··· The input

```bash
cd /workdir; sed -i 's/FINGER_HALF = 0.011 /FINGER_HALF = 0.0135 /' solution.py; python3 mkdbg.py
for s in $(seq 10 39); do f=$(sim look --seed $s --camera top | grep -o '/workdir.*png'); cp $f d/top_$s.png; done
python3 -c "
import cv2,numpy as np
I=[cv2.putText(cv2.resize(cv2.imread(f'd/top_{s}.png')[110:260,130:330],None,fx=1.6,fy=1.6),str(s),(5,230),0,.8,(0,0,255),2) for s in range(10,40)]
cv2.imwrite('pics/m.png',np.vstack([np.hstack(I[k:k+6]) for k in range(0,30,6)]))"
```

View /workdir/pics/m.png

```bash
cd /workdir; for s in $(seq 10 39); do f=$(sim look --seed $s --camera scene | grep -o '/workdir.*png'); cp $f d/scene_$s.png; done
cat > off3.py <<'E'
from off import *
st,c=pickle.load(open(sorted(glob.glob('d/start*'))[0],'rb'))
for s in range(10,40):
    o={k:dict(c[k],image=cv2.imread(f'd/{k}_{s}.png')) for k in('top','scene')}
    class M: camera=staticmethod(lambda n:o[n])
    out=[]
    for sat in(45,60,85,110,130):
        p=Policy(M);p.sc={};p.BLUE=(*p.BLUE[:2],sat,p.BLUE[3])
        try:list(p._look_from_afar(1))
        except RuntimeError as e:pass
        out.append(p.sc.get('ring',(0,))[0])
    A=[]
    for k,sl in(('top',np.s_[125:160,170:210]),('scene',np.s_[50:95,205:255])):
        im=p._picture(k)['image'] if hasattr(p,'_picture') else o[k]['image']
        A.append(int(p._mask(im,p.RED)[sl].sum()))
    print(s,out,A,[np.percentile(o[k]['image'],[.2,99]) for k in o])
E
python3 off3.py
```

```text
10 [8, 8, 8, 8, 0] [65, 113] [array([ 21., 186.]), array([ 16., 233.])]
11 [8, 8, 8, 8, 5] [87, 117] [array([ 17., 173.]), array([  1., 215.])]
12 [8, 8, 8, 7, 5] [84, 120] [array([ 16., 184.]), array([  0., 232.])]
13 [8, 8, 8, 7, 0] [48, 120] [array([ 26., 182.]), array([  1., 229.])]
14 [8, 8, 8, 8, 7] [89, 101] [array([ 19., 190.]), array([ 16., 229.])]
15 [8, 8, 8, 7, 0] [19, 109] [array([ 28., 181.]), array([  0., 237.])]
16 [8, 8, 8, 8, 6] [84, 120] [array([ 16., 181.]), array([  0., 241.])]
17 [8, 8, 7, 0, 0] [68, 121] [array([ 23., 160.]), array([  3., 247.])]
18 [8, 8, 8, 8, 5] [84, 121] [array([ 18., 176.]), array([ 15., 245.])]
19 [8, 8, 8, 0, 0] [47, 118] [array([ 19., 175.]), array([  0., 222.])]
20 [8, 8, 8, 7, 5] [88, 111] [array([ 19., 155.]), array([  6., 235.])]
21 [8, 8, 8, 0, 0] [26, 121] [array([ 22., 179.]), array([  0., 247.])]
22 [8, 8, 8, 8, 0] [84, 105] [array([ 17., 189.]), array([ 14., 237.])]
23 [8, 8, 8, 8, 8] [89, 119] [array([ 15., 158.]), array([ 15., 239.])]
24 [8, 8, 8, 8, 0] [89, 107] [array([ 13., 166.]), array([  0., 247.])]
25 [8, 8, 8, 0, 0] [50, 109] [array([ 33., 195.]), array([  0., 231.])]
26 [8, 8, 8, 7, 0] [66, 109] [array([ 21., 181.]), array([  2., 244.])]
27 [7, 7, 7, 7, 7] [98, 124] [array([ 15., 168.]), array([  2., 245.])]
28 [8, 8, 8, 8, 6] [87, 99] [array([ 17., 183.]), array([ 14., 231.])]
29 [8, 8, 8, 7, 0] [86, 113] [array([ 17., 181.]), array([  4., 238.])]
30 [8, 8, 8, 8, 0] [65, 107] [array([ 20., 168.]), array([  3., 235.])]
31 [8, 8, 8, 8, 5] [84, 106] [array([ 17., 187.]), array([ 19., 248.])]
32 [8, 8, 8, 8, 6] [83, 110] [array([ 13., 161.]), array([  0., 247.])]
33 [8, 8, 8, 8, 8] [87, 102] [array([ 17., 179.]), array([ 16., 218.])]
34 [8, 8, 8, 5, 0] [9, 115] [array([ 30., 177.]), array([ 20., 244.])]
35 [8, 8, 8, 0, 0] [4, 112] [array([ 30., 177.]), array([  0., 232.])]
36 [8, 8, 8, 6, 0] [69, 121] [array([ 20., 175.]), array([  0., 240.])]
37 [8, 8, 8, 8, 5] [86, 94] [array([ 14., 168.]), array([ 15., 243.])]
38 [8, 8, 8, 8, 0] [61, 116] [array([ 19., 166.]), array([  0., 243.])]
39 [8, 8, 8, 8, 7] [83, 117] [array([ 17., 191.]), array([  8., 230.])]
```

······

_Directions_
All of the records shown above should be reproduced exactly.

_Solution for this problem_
```bash
cd /workdir; sed -i 's/FINGER_HALF = 0.011 /FINGER_HALF = 0.0135 /' solution.py; python3 mkdbg.py
for s in $(seq 10 39); do f=$(sim look --seed $s --camera top | grep -o '/workdir.*png'); cp $f d/top_$s.png; done
python3 -c "
import cv2,numpy as np
I=[cv2.putText(cv2.resize(cv2.imread(f'd/top_{s}.png')[110:260,130:330],None,fx=1.6,fy=1.6),str(s),(5,230),0,.8,(0,0,255),2) for s in range(10,40)]
cv2.imwrite('pics/m.png',np.vstack([np.hstack(I[k:k+6]) for k in range(0,30,6)]))"
```

View /workdir/pics/m.png

```bash
cd /workdir; for s in $(seq 10 39); do f=$(sim look --seed $s --camera scene | grep -o '/workdir.*png'); cp $f d/scene_$s.png; done
cat > off3.py <<'E'
from off import *
st,c=pickle.load(open(sorted(glob.glob('d/start*'))[0],'rb'))
for s in range(10,40):
    o={k:dict(c[k],image=cv2.imread(f'd/{k}_{s}.png')) for k in('top','scene')}
    class M: camera=staticmethod(lambda n:o[n])
    out=[]
    for sat in(45,60,85,110,130):
        p=Policy(M);p.sc={};p.BLUE=(*p.BLUE[:2],sat,p.BLUE[3])
        try:list(p._look_from_afar(1))
        except RuntimeError as e:pass
        out.append(p.sc.get('ring',(0,))[0])
    A=[]
    for k,sl in(('top',np.s_[125:160,170:210]),('scene',np.s_[50:95,205:255])):
        im=p._picture(k)['image'] if hasattr(p,'_picture') else o[k]['image']
        A.append(int(p._mask(im,p.RED)[sl].sum()))
    print(s,out,A,[np.percentile(o[k]['image'],[.2,99]) for k in o])
E
python3 off3.py
```

```text
10 [8, 8, 8, 8, 0] [65, 113] [array([ 21., 186.]), array([ 16., 233.])]
11 [8, 8, 8, 8, 5] [87, 117] [array([ 17., 173.]), array([  1., 215.])]
12 [8, 8, 8, 7, 5] [84, 120] [array([ 16., 184.]), array([  0., 232.])]
13 [8, 8, 8, 7, 0] [48, 120] [array([ 26., 182.]), array([  1., 229.])]
14 [8, 8, 8, 8, 7] [89, 101] [array([ 19., 190.]), array([ 16., 229.])]
15 [8, 8, 8, 7, 0] [19, 109] [array([ 28., 181.]), array([  0., 237.])]
16 [8, 8, 8, 8, 6] [84, 120] [array([ 16., 181.]), array([  0., 241.])]
17 [8, 8, 7, 0, 0] [68, 121] [array([ 23., 160.]), array([  3., 247.])]
18 [8, 8, 8, 8, 5] [84, 121] [array([ 18., 176.]), array([ 15., 245.])]
19 [8, 8, 8, 0, 0] [47, 118] [array([ 19., 175.]), array([  0., 222.])]
20 [8, 8, 8, 7, 5] [88, 111] [array([ 19., 155.]), array([  6., 235.])]
21 [8, 8, 8, 0, 0] [26, 121] [array([ 22., 179.]), array([  0., 247.])]
22 [8, 8, 8, 8, 0] [84, 105] [array([ 17., 189.]), array([ 14., 237.])]
23 [8, 8, 8, 8, 8] [89, 119] [array([ 15., 158.]), array([ 15., 239.])]
24 [8, 8, 8, 8, 0] [89, 107] [array([ 13., 166.]), array([  0., 247.])]
25 [8, 8, 8, 0, 0] [50, 109] [array([ 33., 195.]), array([  0., 231.])]
26 [8, 8, 8, 7, 0] [66, 109] [array([ 21., 181.]), array([  2., 244.])]
27 [7, 7, 7, 7, 7] [98, 124] [array([ 15., 168.]), array([  2., 245.])]
28 [8, 8, 8, 8, 6] [87, 99] [array([ 17., 183.]), array([ 14., 231.])]
29 [8, 8, 8, 7, 0] [86, 113] [array([ 17., 181.]), array([  4., 238.])]
30 [8, 8, 8, 8, 0] [65, 107] [array([ 20., 168.]), array([  3., 235.])]
31 [8, 8, 8, 8, 5] [84, 106] [array([ 17., 187.]), array([ 19., 248.])]
32 [8, 8, 8, 8, 6] [83, 110] [array([ 13., 161.]), array([  0., 247.])]
33 [8, 8, 8, 8, 8] [87, 102] [array([ 17., 179.]), array([ 16., 218.])]
34 [8, 8, 8, 5, 0] [9, 115] [array([ 30., 177.]), array([ 20., 244.])]
35 [8, 8, 8, 0, 0] [4, 112] [array([ 30., 177.]), array([  0., 232.])]
36 [8, 8, 8, 6, 0] [69, 121] [array([ 20., 175.]), array([  0., 240.])]
37 [8, 8, 8, 8, 5] [86, 94] [array([ 14., 168.]), array([ 15., 243.])]
38 [8, 8, 8, 8, 0] [61, 116] [array([ 19., 166.]), array([  0., 243.])]
39 [8, 8, 8, 8, 7] [83, 117] [array([ 17., 191.]), array([  8., 230.])]
```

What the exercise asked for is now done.